UNIVERSITES

Sciences Po à la croisée des chemins

Un an après sa nomination à la direction de Sciences Po, Mathias Vicherat a fait le point cette semaine sur son action. Et notamment sur les questions du financement de son établissement.

Une situation financière toujours tendue. Sciences Po a emprunté plus de 160 millions d’euros pour acquérir – pour seulement 87 millions d’euros, loin du prix du marché – et rénover son nouveau campus rue Saint-Thomas dont tout le monde souligne à la fois la qualité et… le coût. « Ici nous sommes propriétaires alors que nous louions une dizaine de sites pour un coût de 7 millions d’euros par an quand aujourd’hui nous déboursons 8 millions d’euros. C’est donc un investissement vertueux pour nous de nous installer ici », répond Mathias Vicherat, qui entend aujourd’hui « aller plus loin dans la recherche de financements publics et privés ». Alors que Sciences Po n’est plus partenaire de Total – la chaire n’a pas été renouvelée d’un « commun accord » – un comité des dons a été créé pour les valider. « Nous n’allons pas pour autant faire une chasse aux sorcières des mécènes, notamment sur les banques qui ont de multiples financements. De plus il est clair que les mécènes ne peuvent pas intervenir dans les projets », résume Mathias Vicherat.

De plus un véritable effort va être fait sur les dépenses. « Nous sommes dans une situation budgétaire qui a toujours été tendue.

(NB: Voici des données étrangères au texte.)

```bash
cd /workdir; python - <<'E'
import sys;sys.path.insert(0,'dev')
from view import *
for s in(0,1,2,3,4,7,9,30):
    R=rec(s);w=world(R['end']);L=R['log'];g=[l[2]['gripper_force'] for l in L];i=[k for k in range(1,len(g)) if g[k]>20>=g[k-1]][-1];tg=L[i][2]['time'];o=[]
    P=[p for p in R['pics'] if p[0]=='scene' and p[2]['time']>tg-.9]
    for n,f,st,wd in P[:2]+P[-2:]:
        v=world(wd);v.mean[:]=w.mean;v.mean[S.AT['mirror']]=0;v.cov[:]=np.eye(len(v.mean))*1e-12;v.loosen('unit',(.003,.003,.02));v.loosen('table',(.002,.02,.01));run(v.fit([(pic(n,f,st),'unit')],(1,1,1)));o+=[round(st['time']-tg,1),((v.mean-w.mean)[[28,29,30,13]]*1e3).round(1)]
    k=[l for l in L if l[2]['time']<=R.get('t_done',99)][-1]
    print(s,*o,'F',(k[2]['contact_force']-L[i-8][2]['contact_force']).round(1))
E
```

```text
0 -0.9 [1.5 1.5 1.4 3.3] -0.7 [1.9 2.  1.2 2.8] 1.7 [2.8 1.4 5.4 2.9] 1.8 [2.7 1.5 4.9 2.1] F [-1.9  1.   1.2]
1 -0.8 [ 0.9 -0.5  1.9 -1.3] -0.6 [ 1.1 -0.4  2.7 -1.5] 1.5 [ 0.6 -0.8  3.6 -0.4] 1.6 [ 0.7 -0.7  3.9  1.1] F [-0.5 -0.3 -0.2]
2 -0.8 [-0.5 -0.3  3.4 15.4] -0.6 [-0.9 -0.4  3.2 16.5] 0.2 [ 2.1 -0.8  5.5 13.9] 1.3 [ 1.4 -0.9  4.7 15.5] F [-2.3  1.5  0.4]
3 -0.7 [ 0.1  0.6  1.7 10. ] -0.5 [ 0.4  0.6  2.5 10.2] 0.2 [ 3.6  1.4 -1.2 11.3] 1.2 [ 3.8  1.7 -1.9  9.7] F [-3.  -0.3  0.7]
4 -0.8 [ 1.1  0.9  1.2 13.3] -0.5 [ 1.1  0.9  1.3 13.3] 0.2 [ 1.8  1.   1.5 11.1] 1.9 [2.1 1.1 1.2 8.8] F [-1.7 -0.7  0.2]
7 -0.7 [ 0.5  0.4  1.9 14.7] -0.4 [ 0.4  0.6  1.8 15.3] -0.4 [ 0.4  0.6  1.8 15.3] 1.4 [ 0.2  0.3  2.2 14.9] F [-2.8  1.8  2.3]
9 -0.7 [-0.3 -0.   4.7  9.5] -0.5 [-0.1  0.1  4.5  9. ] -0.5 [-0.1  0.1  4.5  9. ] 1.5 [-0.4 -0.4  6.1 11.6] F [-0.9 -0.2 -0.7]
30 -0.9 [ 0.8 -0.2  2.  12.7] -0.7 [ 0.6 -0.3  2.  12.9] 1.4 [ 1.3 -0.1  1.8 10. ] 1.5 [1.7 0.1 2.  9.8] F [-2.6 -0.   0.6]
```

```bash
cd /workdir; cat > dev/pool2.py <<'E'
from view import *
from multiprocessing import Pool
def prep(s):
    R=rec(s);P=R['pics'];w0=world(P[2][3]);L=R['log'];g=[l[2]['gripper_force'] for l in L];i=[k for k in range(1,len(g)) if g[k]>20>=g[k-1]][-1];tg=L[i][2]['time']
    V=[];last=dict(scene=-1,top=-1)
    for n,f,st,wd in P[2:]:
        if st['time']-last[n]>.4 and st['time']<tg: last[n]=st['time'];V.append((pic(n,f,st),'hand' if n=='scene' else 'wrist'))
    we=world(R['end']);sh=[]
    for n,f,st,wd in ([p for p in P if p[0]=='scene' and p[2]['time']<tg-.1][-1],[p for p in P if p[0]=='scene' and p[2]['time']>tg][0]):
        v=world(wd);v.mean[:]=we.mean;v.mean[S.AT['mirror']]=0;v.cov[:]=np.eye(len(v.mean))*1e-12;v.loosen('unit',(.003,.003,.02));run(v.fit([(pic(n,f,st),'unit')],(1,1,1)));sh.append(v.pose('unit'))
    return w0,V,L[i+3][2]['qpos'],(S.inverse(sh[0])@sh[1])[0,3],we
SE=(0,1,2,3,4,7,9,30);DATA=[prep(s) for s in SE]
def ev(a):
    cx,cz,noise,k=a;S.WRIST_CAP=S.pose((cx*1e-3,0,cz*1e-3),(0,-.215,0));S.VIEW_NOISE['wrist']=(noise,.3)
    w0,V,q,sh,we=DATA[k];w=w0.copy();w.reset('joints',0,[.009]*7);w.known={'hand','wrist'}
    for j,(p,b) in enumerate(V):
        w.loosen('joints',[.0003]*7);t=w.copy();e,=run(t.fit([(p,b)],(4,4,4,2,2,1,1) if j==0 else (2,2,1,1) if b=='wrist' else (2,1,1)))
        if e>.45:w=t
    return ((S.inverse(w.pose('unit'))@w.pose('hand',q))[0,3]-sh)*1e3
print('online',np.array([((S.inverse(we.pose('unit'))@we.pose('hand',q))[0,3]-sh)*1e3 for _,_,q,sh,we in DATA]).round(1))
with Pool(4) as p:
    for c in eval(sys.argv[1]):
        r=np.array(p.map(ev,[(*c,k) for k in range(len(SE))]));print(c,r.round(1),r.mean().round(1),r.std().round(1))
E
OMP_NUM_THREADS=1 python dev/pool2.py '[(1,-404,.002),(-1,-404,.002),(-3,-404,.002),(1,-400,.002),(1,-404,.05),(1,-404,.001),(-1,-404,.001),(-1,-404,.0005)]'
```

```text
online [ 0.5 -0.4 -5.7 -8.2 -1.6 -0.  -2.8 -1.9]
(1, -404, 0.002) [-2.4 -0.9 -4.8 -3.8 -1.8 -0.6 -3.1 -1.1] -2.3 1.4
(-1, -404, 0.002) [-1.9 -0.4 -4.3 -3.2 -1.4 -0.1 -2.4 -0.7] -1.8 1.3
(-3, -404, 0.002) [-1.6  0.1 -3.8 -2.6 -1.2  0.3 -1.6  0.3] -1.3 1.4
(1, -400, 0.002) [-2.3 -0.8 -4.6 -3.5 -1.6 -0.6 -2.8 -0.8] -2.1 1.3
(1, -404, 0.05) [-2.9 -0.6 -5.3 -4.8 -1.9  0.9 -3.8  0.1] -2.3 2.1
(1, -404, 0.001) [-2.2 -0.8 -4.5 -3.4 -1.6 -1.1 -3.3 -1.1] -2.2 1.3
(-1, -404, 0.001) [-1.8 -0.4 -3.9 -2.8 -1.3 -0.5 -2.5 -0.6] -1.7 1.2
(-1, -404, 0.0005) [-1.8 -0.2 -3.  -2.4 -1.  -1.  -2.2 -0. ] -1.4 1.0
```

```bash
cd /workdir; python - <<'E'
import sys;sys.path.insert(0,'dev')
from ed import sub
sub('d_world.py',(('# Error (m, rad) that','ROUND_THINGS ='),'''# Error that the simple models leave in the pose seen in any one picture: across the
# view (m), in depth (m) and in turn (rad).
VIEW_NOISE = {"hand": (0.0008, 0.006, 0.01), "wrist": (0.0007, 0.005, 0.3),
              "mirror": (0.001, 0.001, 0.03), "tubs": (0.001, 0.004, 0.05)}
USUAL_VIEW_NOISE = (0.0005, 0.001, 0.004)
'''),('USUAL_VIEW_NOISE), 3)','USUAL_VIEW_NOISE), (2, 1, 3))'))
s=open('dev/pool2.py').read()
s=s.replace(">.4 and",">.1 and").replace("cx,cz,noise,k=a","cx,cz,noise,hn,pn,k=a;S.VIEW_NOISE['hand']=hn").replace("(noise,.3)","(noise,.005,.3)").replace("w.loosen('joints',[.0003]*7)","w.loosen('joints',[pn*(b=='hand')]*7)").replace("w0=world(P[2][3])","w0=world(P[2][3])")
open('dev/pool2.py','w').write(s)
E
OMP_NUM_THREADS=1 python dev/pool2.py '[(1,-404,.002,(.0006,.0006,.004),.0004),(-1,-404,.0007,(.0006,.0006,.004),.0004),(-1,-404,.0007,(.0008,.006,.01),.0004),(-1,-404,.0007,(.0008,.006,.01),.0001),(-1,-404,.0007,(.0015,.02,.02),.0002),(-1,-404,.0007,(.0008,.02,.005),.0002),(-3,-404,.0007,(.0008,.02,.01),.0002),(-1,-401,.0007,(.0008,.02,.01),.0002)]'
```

Il n’est donc pas question de revenir à la situation pré-Covid avec de nombreux déplacements par exemple », établit le directeur en soulignant que la « part du financement de l’Etat est passée des deux tiers à un tiers en 20 ans avec une dotation de 5 100€ par an et par étudiant ».

Dans ce cadre la question de la pérennité des campus décentralisés dépend de la capacité des acteurs locaux à tenir leurs engagements financiers. « Aujourd’hui aucun projet de déménagement n’est prévu », assure le directeur.

 Cap sur les transitions environnementales. Plus que jamais Sciences Po entend aujourd’hui se consacrer aux questions de transition environnementale. Le « i » de l’Ecole de management et d’innovation change ainsi de nom pour devenir l’Ecole de management et de l’impact. Un cours obligatoire de 24 heures est ainsi maintenant consacré aux transitions environnementales en première année du collège universitaire. Dans tous les masters des modules sont également introduits. Alors que le nombre de doctorants a augmenté de 50% en cinq ans, une trentaine d’entre eux se consacrent à la transition environnementale.

Un appel de fonds de deux millions d’euros – le fonds Latour – va permettre le recrutement de douze chercheurs postdoc dans tous les domaines. Les fonds du PIA4 vont également permettre de recruter une dizaines d’enseignants-chercheurs. Par ailleurs même la « Maison des arts et de la création », qui va être fondée avec des chaires d’artistes en résidence, sera également largement consacrée à ces questions. « Sur le modèle du film « Don’t look up » il faut sans doute aujourd’hui que la fiction s’empare du sujet pour le rendre plus visible », exprime Mathias Vicharat après en avoir discuté avec le sociologue et professeur à Sciences Po Bruno Latour.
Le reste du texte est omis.